Rating: Summary: A new type of reading Review: I have read a few books on consciousness and cognitive science, and find it incredibly interesting, but this book was the first, and probably the best I have ever read on the topic, for one simple reason: You do experiments on yourself. Instead of describing a concept and leaving it up to you to apply it and proof it, Dennett demonstrates, using the readers own mind, his ideas on consciousness. I had never encountered a writer like that, and I haven't since, and for this reason, Consciousness Explained is a captivating book.
Rating: Summary: Grossly Overrated Review: Since this book has received such a proportionally large amount of attention, I assumed it would be well-argued and solidly constructed. The argumentation is weak and sloppy, and the book is ultimately trying to explain away - rather than explain - consciousness. We are never really told how, in fact, the 'Joycean machine' that is "the stream-of-consciousness virtual machine"(p. 276) (which is the main reason most of us bought this book) works! Halfway through the book, he says (p. 275) "...if my theory of the Joycean machine is going to shed light on consciousness at all, there had better be something remarkable about some if not all of the activities of this machine, for there is no denying that consciousness is, intuitively, something special." In the remaining 200+ pages of the book, he mentions (not explains) the phrase 'Joycean machine' on only 7 additional pages. Read John Searle's book "Mystery of Consciousness" instead. There Searle reviews many authors including Dennett. As do I, Searle also consider's Dennett "imprecise and evasive" (p.115), and as he says "I regard Dennett's denial of the existence of consciousness not as a new discovery or even a serious possibility but rather a form of intellectual pathology."(p.112)

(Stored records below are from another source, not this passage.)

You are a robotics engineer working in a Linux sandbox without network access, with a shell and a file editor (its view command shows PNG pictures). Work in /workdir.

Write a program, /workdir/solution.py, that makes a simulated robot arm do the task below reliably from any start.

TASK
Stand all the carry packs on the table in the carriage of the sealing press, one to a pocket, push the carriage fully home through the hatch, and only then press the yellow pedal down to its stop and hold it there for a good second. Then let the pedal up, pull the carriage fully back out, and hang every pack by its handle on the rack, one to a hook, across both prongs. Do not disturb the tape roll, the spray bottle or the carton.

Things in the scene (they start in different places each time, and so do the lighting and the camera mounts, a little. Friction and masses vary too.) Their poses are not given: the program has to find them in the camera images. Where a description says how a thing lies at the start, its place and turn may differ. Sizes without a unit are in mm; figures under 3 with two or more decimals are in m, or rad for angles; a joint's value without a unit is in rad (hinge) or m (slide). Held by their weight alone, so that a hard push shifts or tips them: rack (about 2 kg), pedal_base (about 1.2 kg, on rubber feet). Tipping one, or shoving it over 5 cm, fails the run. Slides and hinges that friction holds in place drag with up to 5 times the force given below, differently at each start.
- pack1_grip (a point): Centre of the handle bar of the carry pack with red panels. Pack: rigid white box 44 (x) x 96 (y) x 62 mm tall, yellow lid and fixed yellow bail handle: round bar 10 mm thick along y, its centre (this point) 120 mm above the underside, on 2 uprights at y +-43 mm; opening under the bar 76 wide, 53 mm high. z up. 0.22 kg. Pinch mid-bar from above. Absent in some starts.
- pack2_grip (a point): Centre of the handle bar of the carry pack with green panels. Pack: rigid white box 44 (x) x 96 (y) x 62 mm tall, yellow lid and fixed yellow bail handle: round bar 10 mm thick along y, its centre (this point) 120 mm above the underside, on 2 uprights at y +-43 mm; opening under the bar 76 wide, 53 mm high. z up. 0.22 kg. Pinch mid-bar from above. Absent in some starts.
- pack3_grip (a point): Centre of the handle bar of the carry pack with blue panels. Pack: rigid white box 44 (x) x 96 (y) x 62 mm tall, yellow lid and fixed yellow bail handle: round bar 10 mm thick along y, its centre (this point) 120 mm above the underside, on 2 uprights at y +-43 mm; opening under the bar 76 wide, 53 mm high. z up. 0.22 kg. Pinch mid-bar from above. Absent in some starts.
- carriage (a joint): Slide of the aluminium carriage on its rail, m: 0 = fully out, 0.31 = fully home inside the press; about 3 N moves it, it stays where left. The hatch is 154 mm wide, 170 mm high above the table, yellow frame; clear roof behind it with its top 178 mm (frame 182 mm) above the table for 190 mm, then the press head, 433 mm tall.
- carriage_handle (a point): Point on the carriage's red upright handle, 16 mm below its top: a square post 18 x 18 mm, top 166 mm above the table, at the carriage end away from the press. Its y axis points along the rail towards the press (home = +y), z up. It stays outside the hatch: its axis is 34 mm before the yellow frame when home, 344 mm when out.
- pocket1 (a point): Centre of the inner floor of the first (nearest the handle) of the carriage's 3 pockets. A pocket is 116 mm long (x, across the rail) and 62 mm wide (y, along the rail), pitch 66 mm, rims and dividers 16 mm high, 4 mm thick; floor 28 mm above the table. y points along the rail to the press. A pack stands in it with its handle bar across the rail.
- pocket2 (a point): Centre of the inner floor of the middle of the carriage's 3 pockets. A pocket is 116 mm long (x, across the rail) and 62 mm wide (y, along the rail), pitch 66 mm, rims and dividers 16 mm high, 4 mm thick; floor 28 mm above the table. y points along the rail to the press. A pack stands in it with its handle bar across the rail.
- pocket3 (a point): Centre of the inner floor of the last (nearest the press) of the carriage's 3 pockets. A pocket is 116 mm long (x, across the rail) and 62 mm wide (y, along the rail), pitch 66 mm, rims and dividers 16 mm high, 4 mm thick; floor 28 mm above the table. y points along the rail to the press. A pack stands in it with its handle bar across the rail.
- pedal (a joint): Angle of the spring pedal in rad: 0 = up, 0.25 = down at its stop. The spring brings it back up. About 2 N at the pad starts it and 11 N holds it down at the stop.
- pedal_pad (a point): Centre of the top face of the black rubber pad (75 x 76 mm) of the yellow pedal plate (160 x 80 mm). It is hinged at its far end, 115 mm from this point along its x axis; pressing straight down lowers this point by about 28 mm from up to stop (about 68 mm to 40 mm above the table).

Rating: Summary: Not an easy read, but an important one Review: A complex, information-rich tome of mephistopholean hubris, in my view Consciousness Explained is the best example of philosophy in its role as "handmaiden to science" in decades, and probably the best example ever in the area of philosophy of mind. This book is a great contribution to cognitive science; nevertheless, it is difficult to formulate a précis of its central hypothesis. To brutally summarize, Dennett's great insight is that consciousness is essentially an illusion of continuity generated by brain to make a coherent narrative out of temporally gappy or overlapping brain events processing sensory impressions, generating decisions, etc. This is, however, a hard book for a lay reader to get through, and for that reason I recommend it only to the serious student of the cognitive sciences or of philosophy of mind.
Rating: Summary: the best book ever Review: among other things, it amazes me how well dennett has predicted objections to his position, even as they are raised on this page. most people object that he didn't "really" explain consciousness, because he doesn't explain how it is possible for something that they claim exists to exist. and sure enough, he didn't explain that, as the damn thing doesn't exist at all. but he masterfully explained why we (i am no more in that camp) think it does, and how it is possible for such illusion to arise and be sustained. yes, the book is in some sense redundant, but that is necessary when you are going against so much intuition, it takes time for the new metaphor to sink in. on a more personal side: i myself was totally taken over by the book: i find dialogues with otto to be hilarious; i am thrilled when i think about his arguments on failure of imagination, intuition pumps; i agree that we can only benefit (in a sense of increased pleasure) if we explain consciousness (although i haven't thought of his argument on that point before). i read some of his other books before, they are not nearly as good as this one (e.g. the elbow room is very poorly structured) but for some time now i feel that this the best book that i have read in my life.
Rating: Summary: A totally unconscious mind expained Review: What a joke! A desperate attempt at making the mind a computer and fitting everything into the known --- by those arragant main stream unconscious academic mind --- which is explained very clearly by this book (for which I gave it 3 stars).